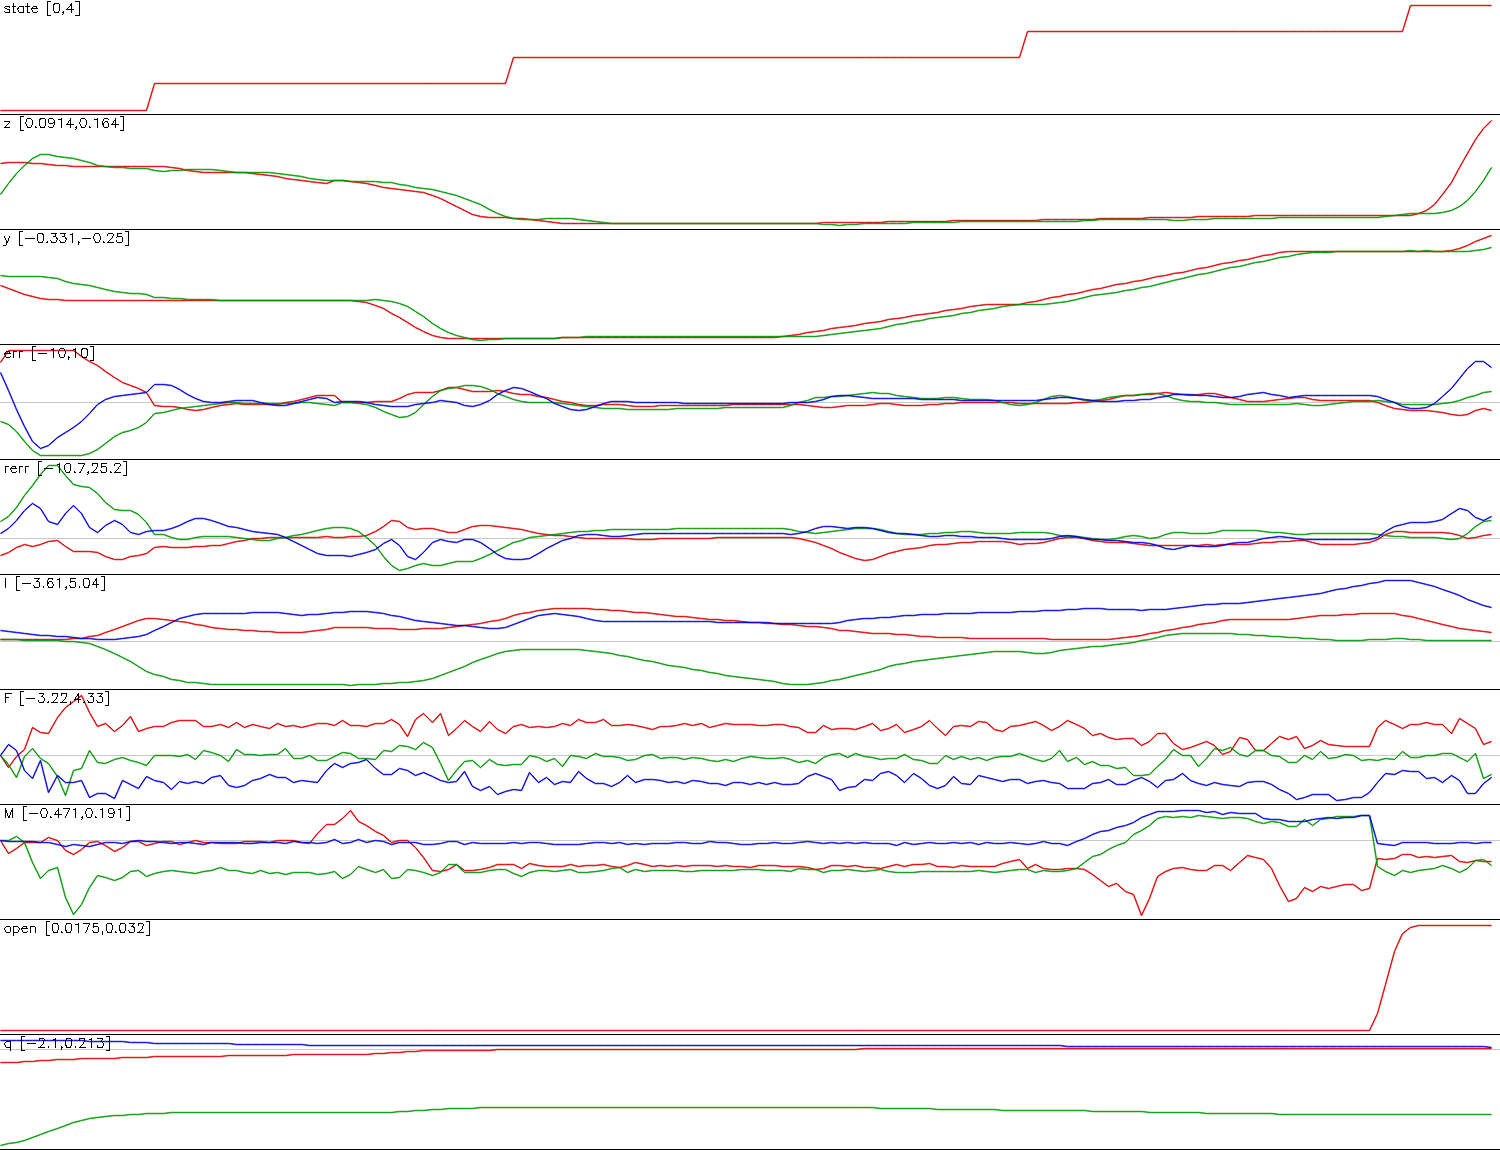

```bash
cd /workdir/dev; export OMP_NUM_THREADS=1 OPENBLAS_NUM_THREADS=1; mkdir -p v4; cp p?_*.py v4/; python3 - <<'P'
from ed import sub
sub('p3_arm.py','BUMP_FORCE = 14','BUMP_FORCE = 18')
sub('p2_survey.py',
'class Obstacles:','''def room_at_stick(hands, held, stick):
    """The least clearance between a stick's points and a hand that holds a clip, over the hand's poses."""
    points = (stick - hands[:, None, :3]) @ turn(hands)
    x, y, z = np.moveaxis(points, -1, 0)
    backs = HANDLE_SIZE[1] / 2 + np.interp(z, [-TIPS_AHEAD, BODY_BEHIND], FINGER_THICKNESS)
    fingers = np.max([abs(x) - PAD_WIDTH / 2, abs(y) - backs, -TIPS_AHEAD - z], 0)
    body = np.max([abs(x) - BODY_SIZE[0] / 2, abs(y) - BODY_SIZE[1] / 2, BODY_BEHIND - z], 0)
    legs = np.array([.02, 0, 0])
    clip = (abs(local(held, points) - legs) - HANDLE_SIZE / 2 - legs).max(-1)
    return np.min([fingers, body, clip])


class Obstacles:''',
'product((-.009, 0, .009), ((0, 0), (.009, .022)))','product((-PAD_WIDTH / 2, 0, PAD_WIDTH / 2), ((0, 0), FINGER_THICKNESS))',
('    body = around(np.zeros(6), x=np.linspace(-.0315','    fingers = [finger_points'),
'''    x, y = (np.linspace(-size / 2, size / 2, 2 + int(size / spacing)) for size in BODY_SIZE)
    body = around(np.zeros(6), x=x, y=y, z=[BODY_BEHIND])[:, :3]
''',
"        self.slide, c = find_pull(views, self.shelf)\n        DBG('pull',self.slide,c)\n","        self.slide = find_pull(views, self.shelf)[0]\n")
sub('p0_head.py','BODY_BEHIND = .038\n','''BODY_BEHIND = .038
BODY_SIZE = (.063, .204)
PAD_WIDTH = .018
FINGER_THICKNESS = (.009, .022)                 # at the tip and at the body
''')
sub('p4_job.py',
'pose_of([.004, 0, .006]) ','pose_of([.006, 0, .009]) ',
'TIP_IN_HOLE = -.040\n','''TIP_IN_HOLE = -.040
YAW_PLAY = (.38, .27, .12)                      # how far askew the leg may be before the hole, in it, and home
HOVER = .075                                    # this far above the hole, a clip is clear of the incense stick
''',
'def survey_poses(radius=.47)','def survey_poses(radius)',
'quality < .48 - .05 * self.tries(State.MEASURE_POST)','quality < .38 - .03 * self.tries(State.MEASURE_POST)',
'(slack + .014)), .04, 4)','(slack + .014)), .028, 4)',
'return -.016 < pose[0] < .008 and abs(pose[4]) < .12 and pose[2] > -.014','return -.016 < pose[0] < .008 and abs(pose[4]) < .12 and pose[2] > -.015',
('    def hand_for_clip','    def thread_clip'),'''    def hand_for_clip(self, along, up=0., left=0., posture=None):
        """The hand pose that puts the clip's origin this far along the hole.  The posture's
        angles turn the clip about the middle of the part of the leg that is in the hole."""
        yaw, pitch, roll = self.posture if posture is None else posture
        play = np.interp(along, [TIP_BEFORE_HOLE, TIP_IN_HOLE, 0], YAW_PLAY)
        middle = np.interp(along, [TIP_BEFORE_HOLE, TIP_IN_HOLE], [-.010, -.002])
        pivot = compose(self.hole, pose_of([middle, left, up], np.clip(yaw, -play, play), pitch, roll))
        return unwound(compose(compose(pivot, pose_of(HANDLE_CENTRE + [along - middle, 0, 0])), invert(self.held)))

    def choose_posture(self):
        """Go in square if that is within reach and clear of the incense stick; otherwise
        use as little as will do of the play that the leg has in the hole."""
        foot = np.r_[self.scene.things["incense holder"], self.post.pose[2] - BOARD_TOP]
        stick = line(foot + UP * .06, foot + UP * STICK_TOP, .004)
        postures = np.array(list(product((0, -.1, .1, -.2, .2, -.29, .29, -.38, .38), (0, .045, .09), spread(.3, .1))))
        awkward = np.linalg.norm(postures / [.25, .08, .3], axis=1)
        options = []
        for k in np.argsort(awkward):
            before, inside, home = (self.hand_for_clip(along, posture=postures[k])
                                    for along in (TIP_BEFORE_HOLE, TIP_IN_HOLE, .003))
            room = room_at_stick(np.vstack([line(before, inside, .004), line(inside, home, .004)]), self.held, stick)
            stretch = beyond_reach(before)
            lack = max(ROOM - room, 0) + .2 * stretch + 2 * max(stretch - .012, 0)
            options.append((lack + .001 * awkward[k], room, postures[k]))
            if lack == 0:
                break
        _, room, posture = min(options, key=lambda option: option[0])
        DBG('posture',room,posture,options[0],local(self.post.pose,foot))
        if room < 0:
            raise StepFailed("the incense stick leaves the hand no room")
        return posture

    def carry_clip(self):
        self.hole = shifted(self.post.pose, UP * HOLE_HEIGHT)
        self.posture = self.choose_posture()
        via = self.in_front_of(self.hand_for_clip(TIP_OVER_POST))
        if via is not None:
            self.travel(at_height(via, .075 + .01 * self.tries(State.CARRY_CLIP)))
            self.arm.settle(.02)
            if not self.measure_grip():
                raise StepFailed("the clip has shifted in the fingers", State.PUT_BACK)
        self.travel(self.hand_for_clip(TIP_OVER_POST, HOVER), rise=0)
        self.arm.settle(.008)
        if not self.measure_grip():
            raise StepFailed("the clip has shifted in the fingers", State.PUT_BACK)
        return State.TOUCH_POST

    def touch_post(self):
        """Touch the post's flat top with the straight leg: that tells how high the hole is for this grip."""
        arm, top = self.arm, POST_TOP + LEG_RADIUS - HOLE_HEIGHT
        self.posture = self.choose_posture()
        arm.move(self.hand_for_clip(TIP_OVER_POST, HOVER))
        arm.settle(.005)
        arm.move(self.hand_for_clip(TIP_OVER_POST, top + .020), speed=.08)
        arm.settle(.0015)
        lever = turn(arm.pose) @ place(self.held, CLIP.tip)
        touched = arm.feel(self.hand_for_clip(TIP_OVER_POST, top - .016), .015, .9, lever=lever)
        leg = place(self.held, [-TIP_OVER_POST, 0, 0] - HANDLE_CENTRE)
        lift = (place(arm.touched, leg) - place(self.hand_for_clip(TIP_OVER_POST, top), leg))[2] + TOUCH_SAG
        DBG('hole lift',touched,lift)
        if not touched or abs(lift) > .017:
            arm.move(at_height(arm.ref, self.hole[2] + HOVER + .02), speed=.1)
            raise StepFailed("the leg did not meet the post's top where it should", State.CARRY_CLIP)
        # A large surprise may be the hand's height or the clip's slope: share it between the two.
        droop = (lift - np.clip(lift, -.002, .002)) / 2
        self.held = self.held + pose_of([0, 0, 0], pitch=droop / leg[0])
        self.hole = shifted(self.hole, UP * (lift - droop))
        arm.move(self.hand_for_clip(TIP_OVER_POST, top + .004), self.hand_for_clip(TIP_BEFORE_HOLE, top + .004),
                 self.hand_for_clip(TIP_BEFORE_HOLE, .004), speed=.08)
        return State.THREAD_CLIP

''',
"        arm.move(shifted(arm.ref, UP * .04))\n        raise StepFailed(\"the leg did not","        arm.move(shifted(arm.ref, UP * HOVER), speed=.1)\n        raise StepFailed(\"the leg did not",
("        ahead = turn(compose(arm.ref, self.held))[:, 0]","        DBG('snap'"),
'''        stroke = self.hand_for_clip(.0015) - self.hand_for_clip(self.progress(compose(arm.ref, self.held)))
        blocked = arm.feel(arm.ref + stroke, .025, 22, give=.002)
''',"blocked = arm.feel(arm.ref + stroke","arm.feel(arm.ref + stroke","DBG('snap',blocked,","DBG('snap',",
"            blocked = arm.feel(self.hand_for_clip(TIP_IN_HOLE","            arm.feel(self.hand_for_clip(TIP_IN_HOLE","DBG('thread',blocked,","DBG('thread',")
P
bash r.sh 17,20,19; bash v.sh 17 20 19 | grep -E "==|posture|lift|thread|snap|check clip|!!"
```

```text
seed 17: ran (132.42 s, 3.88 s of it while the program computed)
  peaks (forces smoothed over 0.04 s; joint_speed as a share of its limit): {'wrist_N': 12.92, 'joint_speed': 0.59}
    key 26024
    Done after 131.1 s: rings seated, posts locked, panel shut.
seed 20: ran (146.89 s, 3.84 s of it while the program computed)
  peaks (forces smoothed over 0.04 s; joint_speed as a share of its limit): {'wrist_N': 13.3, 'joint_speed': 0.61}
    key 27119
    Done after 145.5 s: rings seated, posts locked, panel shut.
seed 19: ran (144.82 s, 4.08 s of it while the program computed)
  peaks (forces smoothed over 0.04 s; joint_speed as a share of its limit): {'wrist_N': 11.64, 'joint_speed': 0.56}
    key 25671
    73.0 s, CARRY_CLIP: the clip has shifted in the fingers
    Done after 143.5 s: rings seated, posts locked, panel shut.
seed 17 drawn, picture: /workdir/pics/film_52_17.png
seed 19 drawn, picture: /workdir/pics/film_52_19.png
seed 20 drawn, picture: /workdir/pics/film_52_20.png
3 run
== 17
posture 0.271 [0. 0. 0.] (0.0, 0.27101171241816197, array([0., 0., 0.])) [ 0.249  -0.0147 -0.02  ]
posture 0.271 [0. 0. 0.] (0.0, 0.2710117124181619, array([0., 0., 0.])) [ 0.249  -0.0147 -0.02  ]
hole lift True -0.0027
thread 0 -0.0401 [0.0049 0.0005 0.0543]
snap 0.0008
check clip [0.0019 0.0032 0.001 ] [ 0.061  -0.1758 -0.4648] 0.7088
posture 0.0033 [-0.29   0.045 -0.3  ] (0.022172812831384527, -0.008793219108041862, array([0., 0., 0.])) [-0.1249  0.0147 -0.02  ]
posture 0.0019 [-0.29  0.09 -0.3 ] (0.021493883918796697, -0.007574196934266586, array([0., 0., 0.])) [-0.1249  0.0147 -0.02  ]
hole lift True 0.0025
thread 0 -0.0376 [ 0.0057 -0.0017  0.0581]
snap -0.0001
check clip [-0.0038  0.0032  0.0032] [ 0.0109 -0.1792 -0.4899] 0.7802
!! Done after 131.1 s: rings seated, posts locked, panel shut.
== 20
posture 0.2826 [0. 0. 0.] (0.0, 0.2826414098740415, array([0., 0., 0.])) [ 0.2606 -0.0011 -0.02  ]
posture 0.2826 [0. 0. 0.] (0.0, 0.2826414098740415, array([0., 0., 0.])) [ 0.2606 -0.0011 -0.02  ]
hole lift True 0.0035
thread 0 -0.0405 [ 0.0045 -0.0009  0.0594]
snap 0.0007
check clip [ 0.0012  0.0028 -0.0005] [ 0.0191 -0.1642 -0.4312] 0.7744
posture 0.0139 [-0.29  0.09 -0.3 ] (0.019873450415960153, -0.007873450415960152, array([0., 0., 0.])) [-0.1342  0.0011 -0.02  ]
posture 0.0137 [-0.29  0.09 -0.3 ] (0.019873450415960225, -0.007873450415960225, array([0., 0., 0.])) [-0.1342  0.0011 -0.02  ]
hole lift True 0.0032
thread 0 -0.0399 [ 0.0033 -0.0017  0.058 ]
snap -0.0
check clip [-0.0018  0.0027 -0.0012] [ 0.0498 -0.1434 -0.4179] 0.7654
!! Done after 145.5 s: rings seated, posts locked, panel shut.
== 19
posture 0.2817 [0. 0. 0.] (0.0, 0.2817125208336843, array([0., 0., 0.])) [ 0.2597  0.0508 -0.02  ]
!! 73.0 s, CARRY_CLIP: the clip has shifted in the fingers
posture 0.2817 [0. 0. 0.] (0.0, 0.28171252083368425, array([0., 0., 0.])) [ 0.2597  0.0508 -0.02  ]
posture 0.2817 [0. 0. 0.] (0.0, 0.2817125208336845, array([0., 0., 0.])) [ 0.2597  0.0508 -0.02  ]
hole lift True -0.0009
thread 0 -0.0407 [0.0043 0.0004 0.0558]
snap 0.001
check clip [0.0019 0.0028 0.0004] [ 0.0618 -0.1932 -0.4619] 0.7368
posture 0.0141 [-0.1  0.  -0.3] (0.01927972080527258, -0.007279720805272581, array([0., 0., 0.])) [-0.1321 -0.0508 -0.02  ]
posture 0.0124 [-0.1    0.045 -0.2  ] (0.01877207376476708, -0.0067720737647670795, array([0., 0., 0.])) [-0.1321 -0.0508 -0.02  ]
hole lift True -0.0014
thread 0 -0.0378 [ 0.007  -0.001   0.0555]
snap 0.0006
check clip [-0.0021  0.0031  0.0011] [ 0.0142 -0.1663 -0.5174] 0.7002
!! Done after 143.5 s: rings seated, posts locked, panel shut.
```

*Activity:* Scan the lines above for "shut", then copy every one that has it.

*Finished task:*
    Done after 131.1 s: rings seated, posts locked, panel shut.
    Done after 145.5 s: rings seated, posts locked, panel shut.
    Done after 143.5 s: rings seated, posts locked, panel shut.
!! Done after 131.1 s: rings seated, posts locked, panel shut.
!! Done after 145.5 s: rings seated, posts locked, panel shut.
!! Done after 143.5 s: rings seated, posts locked, panel shut.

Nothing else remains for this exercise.